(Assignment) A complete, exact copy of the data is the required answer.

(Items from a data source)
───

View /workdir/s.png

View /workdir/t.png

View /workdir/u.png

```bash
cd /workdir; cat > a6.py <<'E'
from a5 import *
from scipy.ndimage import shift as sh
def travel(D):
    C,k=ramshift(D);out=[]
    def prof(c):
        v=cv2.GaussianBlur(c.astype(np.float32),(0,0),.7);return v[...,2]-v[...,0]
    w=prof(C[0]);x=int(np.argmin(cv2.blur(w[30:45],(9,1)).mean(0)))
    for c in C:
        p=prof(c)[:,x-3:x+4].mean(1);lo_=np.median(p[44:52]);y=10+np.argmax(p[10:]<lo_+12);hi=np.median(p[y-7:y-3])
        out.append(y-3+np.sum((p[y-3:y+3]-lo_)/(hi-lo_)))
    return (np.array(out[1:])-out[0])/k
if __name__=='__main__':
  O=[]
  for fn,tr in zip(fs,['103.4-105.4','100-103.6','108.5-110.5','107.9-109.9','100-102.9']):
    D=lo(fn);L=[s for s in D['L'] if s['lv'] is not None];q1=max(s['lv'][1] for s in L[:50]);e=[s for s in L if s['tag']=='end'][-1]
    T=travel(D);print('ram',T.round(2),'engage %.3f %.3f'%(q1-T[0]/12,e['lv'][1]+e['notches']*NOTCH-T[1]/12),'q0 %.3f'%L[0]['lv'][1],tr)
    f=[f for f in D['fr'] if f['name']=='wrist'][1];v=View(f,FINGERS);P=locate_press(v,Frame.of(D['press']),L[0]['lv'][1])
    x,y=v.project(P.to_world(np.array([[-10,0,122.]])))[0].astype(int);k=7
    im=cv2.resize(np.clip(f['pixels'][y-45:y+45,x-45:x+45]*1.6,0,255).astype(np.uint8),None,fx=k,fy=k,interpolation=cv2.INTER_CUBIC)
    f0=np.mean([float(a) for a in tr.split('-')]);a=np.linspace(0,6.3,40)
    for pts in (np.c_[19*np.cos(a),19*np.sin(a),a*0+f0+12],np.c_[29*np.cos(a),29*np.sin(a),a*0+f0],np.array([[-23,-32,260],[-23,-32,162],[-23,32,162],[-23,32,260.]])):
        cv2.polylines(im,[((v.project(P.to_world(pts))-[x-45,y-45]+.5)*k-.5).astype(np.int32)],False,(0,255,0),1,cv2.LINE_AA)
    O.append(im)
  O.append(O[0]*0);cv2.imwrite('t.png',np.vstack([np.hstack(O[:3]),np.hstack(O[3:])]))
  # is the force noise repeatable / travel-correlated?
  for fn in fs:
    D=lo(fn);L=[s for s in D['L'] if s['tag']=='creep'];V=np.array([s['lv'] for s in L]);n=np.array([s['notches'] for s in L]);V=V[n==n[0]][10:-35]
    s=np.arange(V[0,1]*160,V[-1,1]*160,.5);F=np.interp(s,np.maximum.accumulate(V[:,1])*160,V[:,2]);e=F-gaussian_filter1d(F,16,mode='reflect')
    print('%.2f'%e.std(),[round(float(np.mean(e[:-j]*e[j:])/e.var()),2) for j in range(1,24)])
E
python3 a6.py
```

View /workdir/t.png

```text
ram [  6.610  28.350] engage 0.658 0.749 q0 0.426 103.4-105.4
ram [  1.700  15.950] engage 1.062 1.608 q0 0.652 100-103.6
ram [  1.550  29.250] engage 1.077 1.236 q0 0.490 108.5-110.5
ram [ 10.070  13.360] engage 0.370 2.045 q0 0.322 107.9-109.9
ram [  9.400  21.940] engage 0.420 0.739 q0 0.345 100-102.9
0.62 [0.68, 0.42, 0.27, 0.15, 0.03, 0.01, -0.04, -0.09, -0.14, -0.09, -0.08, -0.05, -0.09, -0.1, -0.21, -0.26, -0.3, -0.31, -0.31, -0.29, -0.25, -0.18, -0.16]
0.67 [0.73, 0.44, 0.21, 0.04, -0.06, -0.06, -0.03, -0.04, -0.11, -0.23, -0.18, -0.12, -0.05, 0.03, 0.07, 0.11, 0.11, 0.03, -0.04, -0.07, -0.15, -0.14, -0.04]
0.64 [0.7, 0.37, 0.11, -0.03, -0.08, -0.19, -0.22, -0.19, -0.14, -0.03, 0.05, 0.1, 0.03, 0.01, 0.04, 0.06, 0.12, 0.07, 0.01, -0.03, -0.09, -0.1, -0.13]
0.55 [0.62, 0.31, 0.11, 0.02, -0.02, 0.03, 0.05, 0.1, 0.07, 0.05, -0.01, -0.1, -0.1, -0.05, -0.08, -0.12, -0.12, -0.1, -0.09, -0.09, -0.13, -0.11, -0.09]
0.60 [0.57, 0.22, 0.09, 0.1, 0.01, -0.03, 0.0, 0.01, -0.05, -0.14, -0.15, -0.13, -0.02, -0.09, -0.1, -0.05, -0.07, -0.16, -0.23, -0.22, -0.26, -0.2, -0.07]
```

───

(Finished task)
View /workdir/s.png

View /workdir/t.png

View /workdir/u.png

```bash
cd /workdir; cat > a6.py <<'E'
from a5 import *
from scipy.ndimage import shift as sh
def travel(D):
    C,k=ramshift(D);out=[]
    def prof(c):
        v=cv2.GaussianBlur(c.astype(np.float32),(0,0),.7);return v[...,2]-v[...,0]
    w=prof(C[0]);x=int(np.argmin(cv2.blur(w[30:45],(9,1)).mean(0)))
    for c in C:
        p=prof(c)[:,x-3:x+4].mean(1);lo_=np.median(p[44:52]);y=10+np.argmax(p[10:]<lo_+12);hi=np.median(p[y-7:y-3])
        out.append(y-3+np.sum((p[y-3:y+3]-lo_)/(hi-lo_)))
    return (np.array(out[1:])-out[0])/k
if __name__=='__main__':
  O=[]
  for fn,tr in zip(fs,['103.4-105.4','100-103.6','108.5-110.5','107.9-109.9','100-102.9']):
    D=lo(fn);L=[s for s in D['L'] if s['lv'] is not None];q1=max(s['lv'][1] for s in L[:50]);e=[s for s in L if s['tag']=='end'][-1]
    T=travel(D);print('ram',T.round(2),'engage %.3f %.3f'%(q1-T[0]/12,e['lv'][1]+e['notches']*NOTCH-T[1]/12),'q0 %.3f'%L[0]['lv'][1],tr)
    f=[f for f in D['fr'] if f['name']=='wrist'][1];v=View(f,FINGERS);P=locate_press(v,Frame.of(D['press']),L[0]['lv'][1])
    x,y=v.project(P.to_world(np.array([[-10,0,122.]])))[0].astype(int);k=7
    im=cv2.resize(np.clip(f['pixels'][y-45:y+45,x-45:x+45]*1.6,0,255).astype(np.uint8),None,fx=k,fy=k,interpolation=cv2.INTER_CUBIC)
    f0=np.mean([float(a) for a in tr.split('-')]);a=np.linspace(0,6.3,40)
    for pts in (np.c_[19*np.cos(a),19*np.sin(a),a*0+f0+12],np.c_[29*np.cos(a),29*np.sin(a),a*0+f0],np.array([[-23,-32,260],[-23,-32,162],[-23,32,162],[-23,32,260.]])):
        cv2.polylines(im,[((v.project(P.to_world(pts))-[x-45,y-45]+.5)*k-.5).astype(np.int32)],False,(0,255,0),1,cv2.LINE_AA)
    O.append(im)
  O.append(O[0]*0);cv2.imwrite('t.png',np.vstack([np.hstack(O[:3]),np.hstack(O[3:])]))
  # is the force noise repeatable / travel-correlated?
  for fn in fs:
    D=lo(fn);L=[s for s in D['L'] if s['tag']=='creep'];V=np.array([s['lv'] for s in L]);n=np.array([s['notches'] for s in L]);V=V[n==n[0]][10:-35]
    s=np.arange(V[0,1]*160,V[-1,1]*160,.5);F=np.interp(s,np.maximum.accumulate(V[:,1])*160,V[:,2]);e=F-gaussian_filter1d(F,16,mode='reflect')
    print('%.2f'%e.std(),[round(float(np.mean(e[:-j]*e[j:])/e.var()),2) for j in range(1,24)])
E
python3 a6.py
```

View /workdir/t.png

```text
ram [  6.610  28.350] engage 0.658 0.749 q0 0.426 103.4-105.4
ram [  1.700  15.950] engage 1.062 1.608 q0 0.652 100-103.6
ram [  1.550  29.250] engage 1.077 1.236 q0 0.490 108.5-110.5
ram [ 10.070  13.360] engage 0.370 2.045 q0 0.322 107.9-109.9
ram [  9.400  21.940] engage 0.420 0.739 q0 0.345 100-102.9
0.62 [0.68, 0.42, 0.27, 0.15, 0.03, 0.01, -0.04, -0.09, -0.14, -0.09, -0.08, -0.05, -0.09, -0.1, -0.21, -0.26, -0.3, -0.31, -0.31, -0.29, -0.25, -0.18, -0.16]
0.67 [0.73, 0.44, 0.21, 0.04, -0.06, -0.06, -0.03, -0.04, -0.11, -0.23, -0.18, -0.12, -0.05, 0.03, 0.07, 0.11, 0.11, 0.03, -0.04, -0.07, -0.15, -0.14, -0.04]
0.64 [0.7, 0.37, 0.11, -0.03, -0.08, -0.19, -0.22, -0.19, -0.14, -0.03, 0.05, 0.1, 0.03, 0.01, 0.04, 0.06, 0.12, 0.07, 0.01, -0.03, -0.09, -0.1, -0.13]
0.55 [0.62, 0.31, 0.11, 0.02, -0.02, 0.03, 0.05, 0.1, 0.07, 0.05, -0.01, -0.1, -0.1, -0.05, -0.08, -0.12, -0.12, -0.1, -0.09, -0.09, -0.13, -0.11, -0.09]
0.60 [0.57, 0.22, 0.09, 0.1, 0.01, -0.03, 0.0, 0.01, -0.05, -0.14, -0.15, -0.13, -0.02, -0.09, -0.1, -0.05, -0.07, -0.16, -0.23, -0.22, -0.26, -0.2, -0.07]
```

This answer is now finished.